Foi assim, também, com os selos, que largou quando regressou de França. “Um colega mais velho, que trabalhava comigo na Ginecologia e que também era filatelista, mas amador, disse-me: «Carlos, você tem de se decidir. Ou se dedica à Filatelia ou à Medicina. Não vai conseguir fazer as duas coisas com o patamar que deseja»”. Veio para casa pensar e a Medicina, a Ginecologia, ganhou. Os selos chegavam e iam diretamente para gavetas que só voltaram a ser abertas quando se reformou. “Deixei de tocar em selos, nunca mais fui à Secção Filatélica da Associação Académica de Coimbra, nunca mais fui a uma exposição de selos”. Não foi, contudo, o que mais lhe custou na vida. “Das coisas mais difíceis que fiz foi deixar de operar, há cerca de um ano e meio. Entendi que com 73 anos era altura de parar, porque entendi que tinha tido sorte na vida com as cirurgias, não tinha tido encrencas”. A visão pragmática vem da experiência enquanto membro do Conselho Médico-Legal, durante 15 anos, onde "condenou" muitos colegas por má-prática. “Pensei que um dia era eu que tinha um desses azares, passaria por todo esse processo e as pessoas diriam que o velho devia ter arrumado as botas. Toda a vida decidi por mim. Então assim foi, dia 1 de janeiro de 2016 deixei de operar”, refere Carlos Oliveira.

Carlos Oliveira

Com a mulher, Helena Saldanha


Quando retomou a sua paixão filatélica, que partilha o tempo com a presidência do Núcleo do Centro da Liga Portuguesa Contra o Cancro, levou três anos a organizar tudo o que tinha sido colocado fora da vista. “A partir de 2013 comecei a candidatar-me novamente a exposições e agora estou outra vez um profissional da Filatelia [risos]. Já estou a montar a minha coleção pela quarta vez, porque vou adquirindo coisas novas. Agora há uma coisa que se chama 'internet', que não havia no passado, que permite ir a todos os leilões e mais alguns, comprar, por exemplo, carimbos das mais variadas origens”. Já recebeu a prata dourada, uma espécie de bronze das medalhas filatélicas, e pensa poder chegar à prata, o ouro pequeno. O ouro da Filatelia, que se designa como ouro grande, diz estar fora do alcance. “O ouro grande obriga a fazer enormes investimentos, é preciso comprar peças de dez mil euros, ter duas ou três que, no total, atinjam 50, 60 mil euros. O máximo que dou é umas centenas de euros por uma peça e, mesmo assim, fico a roer as unhas durante não sei quanto tempo”. É uma paixão que morrerá, eventualmente, consigo. “Ninguém da minha família quer saber dos selos”.

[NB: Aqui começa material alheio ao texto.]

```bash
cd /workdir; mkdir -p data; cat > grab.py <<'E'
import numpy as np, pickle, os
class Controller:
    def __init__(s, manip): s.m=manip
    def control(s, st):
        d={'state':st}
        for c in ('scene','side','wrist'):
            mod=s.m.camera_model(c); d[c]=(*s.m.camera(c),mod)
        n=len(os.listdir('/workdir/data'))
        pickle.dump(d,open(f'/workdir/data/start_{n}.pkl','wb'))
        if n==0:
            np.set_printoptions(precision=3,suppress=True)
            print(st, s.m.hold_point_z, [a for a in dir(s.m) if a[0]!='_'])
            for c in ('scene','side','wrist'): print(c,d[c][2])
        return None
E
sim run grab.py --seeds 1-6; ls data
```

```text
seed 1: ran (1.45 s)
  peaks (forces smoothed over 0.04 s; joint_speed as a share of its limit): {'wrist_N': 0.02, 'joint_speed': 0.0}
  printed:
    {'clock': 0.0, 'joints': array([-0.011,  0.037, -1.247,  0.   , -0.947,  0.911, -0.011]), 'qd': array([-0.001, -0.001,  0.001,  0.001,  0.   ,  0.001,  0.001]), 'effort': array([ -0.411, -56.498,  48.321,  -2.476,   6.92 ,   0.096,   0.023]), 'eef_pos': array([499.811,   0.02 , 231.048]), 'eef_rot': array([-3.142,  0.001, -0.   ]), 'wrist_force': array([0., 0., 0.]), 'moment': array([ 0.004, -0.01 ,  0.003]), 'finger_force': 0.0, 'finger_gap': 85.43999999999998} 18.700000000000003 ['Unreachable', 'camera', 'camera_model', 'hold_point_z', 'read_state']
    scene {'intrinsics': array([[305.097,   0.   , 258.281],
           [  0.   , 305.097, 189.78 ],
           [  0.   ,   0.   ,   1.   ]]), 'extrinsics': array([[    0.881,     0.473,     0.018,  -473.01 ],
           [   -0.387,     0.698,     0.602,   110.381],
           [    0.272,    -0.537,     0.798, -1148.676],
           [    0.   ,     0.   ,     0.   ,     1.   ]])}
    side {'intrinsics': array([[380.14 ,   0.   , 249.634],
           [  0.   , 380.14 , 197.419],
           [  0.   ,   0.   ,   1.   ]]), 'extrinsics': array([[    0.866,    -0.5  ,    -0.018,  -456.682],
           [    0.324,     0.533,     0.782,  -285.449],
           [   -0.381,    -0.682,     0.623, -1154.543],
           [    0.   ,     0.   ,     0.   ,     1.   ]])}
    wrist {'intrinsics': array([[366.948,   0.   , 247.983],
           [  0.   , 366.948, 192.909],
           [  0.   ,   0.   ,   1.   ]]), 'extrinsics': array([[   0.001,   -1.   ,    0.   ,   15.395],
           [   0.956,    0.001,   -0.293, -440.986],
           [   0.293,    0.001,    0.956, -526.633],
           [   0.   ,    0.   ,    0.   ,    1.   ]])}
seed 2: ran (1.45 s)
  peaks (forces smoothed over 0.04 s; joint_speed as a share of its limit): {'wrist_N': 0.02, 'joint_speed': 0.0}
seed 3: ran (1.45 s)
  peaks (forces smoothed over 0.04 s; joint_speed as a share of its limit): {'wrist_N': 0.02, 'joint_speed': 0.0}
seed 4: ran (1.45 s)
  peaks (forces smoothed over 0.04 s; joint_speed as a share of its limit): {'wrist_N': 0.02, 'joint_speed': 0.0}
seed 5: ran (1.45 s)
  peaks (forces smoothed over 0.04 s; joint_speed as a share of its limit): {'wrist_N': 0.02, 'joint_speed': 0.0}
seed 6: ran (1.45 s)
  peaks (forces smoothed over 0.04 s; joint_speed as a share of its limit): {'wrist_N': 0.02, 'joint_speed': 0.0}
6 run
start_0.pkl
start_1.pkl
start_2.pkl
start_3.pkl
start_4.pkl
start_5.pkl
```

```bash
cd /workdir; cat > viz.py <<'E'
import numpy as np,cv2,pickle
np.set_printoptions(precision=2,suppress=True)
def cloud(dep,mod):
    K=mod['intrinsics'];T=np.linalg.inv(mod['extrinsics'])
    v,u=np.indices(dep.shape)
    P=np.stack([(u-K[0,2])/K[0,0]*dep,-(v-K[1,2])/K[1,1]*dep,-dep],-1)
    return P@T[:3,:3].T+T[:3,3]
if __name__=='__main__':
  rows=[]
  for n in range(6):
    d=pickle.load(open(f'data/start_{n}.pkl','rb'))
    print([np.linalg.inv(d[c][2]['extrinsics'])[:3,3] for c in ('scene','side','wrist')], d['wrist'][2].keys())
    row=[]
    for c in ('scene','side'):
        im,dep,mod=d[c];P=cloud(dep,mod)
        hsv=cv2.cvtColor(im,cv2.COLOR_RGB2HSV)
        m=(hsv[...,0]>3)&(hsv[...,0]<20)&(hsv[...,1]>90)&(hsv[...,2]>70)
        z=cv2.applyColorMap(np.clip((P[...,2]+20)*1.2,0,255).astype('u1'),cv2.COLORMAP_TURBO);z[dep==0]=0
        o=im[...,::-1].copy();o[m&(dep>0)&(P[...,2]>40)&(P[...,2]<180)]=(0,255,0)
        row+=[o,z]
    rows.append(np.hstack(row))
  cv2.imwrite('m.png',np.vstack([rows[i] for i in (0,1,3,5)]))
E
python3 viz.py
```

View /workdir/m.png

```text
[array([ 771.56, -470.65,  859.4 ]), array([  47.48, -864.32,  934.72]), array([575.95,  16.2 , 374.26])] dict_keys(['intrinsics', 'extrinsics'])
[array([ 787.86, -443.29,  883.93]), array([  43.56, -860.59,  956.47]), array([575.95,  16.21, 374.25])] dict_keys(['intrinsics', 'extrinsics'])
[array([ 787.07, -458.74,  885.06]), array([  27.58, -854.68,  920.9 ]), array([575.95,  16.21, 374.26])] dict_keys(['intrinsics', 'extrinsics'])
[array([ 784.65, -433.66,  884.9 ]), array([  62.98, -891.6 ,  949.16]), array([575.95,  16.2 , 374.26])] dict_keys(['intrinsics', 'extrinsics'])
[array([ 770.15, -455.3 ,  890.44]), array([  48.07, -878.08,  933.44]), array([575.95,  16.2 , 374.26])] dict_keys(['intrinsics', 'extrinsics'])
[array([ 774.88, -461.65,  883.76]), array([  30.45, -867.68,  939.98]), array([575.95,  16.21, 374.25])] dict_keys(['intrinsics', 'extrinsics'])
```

temos de escolher entre uma doença degenerativa, uma cardiovascular ou um cancro. O resto, costumo dizer, são pipocas 

São quase 19 horas. Pergunto-lhe pela Oncologia novamente, como lidava com o lado mais frágil e impotente da vida. “Não tive muitos doentes em cuidados terminais. Havia um patamar em que parávamos a quimioterapia e o doente ia para casa. Claro que vi muitos doentes morrerem na enfermaria, mas fazia parte. Hoje cada vez faz menos parte, porque cada vez há mais sobreviventes, o diagnóstico é mais precoce. Mas é o destino de todos nós, temos de escolher entre uma doença degenerativa, uma cardiovascular ou um cancro. O resto, costumo dizer, são pipocas”. Carlos Oliveira tem uma linguagem própria, genuína, onde o sotaque açoriano ganha asas embalado no entusiasmo. Falta-lhe alguma coisa? “Tenho histórias que lhe contei que gostaria de passar a papel, mas não passo. Tenho selos”. As histórias são assim. No entusiasmo há também uma espécie de garante que se conta uma parte e outras ficam guardadas para mais tarde. Não cabem no espaço definido, mas ficam na memória sonora de uma conversa de três horas.